There are 5 months with 30 days to Gb1-6, and then follows 4 months with 31 days. Part of the proof of this being the correct reading is the fact of finding a tagata glyph (fully grown) at the end.

If we look at the ordinal numbers counted from the beginning of the text we suddenly will understand what is meant:
Gb4-33 Gb5-1 Gb5-2 Gb5-3 Gb5-4 Gb5-5 Gb5-6
354 355 356 357 358 359 360
Gb5-7 Gb5-8 Gb5-9 Gb5-10 Gb5-11 Gb5-12
361 362 363 364 365 366

There are three different and equally true alternatives. Tagata at Gb5-6 stands at the end of a regular 360-day solar year, Gb4-33 is the last glyph in a year measured by lunar 29.5 nights per month (354 = 12 * 29.5), and Gb5-11 is number 365 (our own kind of year).

A fourth way of counting the year is as 364 = 13 * 28, visualized with vaha kai (a mouth ready to eat) in Gb5-10.

Haga Te Pau now appears in a new light: It is the difference between the true year length 365¼ and 365. The pau foot illustrates one of the four limbs as if a little sun was hidden inside.

Finally, to reach the correct numbers (e.g. 360 at tagata) it is necessary to count from the last glyph (Gb8-30) on side b:

Gb8-30

229 (side a) + 242 (side b) = 471 glyphs should be imagined as 230 + 242 = 472, because Gb8-30 should be counted twice. 472 = 2 * 236 = 4 * 118 = 8 * 59 = 16 * 29.5.

Q.E.D.

The Excursion is then completed with a final page:

We have arrived at the conclusion that Ga4-2, a glyph probably depicting a flying insect (takaśre), is located as the end point of the season which (according to the G text) precedes summer. Together with the preceding tagata (a fully grown season) Ga4-2 may have been referred to as 'haga takaśre':
5 * 30 150 summer
4 * 31 124
Ga4-1 Ga4-2
'haga takaśre'
summer: 148 123
Ga4-3 Gb1-6 Gb5-6

The task is completed.
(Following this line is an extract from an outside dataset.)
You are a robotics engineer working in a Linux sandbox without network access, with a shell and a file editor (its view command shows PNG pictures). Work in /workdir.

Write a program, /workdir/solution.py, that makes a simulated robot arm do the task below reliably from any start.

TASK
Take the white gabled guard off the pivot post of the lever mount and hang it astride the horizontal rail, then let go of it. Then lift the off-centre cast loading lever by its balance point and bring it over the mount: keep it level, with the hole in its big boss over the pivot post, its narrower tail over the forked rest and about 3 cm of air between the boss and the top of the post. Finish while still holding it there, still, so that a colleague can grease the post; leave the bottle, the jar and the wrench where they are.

It did not encompass any explanation of why the kuhane station Hanga Takaure is located so close to Poike. The answer to that question must wait until later.

A final note: The neck in Gb5-6 is markedly longer than the neck in Ga4-1. On the other hand is Ga4-1 drawn as a greater figure. These differences are certainly meant to be understood by the reader.